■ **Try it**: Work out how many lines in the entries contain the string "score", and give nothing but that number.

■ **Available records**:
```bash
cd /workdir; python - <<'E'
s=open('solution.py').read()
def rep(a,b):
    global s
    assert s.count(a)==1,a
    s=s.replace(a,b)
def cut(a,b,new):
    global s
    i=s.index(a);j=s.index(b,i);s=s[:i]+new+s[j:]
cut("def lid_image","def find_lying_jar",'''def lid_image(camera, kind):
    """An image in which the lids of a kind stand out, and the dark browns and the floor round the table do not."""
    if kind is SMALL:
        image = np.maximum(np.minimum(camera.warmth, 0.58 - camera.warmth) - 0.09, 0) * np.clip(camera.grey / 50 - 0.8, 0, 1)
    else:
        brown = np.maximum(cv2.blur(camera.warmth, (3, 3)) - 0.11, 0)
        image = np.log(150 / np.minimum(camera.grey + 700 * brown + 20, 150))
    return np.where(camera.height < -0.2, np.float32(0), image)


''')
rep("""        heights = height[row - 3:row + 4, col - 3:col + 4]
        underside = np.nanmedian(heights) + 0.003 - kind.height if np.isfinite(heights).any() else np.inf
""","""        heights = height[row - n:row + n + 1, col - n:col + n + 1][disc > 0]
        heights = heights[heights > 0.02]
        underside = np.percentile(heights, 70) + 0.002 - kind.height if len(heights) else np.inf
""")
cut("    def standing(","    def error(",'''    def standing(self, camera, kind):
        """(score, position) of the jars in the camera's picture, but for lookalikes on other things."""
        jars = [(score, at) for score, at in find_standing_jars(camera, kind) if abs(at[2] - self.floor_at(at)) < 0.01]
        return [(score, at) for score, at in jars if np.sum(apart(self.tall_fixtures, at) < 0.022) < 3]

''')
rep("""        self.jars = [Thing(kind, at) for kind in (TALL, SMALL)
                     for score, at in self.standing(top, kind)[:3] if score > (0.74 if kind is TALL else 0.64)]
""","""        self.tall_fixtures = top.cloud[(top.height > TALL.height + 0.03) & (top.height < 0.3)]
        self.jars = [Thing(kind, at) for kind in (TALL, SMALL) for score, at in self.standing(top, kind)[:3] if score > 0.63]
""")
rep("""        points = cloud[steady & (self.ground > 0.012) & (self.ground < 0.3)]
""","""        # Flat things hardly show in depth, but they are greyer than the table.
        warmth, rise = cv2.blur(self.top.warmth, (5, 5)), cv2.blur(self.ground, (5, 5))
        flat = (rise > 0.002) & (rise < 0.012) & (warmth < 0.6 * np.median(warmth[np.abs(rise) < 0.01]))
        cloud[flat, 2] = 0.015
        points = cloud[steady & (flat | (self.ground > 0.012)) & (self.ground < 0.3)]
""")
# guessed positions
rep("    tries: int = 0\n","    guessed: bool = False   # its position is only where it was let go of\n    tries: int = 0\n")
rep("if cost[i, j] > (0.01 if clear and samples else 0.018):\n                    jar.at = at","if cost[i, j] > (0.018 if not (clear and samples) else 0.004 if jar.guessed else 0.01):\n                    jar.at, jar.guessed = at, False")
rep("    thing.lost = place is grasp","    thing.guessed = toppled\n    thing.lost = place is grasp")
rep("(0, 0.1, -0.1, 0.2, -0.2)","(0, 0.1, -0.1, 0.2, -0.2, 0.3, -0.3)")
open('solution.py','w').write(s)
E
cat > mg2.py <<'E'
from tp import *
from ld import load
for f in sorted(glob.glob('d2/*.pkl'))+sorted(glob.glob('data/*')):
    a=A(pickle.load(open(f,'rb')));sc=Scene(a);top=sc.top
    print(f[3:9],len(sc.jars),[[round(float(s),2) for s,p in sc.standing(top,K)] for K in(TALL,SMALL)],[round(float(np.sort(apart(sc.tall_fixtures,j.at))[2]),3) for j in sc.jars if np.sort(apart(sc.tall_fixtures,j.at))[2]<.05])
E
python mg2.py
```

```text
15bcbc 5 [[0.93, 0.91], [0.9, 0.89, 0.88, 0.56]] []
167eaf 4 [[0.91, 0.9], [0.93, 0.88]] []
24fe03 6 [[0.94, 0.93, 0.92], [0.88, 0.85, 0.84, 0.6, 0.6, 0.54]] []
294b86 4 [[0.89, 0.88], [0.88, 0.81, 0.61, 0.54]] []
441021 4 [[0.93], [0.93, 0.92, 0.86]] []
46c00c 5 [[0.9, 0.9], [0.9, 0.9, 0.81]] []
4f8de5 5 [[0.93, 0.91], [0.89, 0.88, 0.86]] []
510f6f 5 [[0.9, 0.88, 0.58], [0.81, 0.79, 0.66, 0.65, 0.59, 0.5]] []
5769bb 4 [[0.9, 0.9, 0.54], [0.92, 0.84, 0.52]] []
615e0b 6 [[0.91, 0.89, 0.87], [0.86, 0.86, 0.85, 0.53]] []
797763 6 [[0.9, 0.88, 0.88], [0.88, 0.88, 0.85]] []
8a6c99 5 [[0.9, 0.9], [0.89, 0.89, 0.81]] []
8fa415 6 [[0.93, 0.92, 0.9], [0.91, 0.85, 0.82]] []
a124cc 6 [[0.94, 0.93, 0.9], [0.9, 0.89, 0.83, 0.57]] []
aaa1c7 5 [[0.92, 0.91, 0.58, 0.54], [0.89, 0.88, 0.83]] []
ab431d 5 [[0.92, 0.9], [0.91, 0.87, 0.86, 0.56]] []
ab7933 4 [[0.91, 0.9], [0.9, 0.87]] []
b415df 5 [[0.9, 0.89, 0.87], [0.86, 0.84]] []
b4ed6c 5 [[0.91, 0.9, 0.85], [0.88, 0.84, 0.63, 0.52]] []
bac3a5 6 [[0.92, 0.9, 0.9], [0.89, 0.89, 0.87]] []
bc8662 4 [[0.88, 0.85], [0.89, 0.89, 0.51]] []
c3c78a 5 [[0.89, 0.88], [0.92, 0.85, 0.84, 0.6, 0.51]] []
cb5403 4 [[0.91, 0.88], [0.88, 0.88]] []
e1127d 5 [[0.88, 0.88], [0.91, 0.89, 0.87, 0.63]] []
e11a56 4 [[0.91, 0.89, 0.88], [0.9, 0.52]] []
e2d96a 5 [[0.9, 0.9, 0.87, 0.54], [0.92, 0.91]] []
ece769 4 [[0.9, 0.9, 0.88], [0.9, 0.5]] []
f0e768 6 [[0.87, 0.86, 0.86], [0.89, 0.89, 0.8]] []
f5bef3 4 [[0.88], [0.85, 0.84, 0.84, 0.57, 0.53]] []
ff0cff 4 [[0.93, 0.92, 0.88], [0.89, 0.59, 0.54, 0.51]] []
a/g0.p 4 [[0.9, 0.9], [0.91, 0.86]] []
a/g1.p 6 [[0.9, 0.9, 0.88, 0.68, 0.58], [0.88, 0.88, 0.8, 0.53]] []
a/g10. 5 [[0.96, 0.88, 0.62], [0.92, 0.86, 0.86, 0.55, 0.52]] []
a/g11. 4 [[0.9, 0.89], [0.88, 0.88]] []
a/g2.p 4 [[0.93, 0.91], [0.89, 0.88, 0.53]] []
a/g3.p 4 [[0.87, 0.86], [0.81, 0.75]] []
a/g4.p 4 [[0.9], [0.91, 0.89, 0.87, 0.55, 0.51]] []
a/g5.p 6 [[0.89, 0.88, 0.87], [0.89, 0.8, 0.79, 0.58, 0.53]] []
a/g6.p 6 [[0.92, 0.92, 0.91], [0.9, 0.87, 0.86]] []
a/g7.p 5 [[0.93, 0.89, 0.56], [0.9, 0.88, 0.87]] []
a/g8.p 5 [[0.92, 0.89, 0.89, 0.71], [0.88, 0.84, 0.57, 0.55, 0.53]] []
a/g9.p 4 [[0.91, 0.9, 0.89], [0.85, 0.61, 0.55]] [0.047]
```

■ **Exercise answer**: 5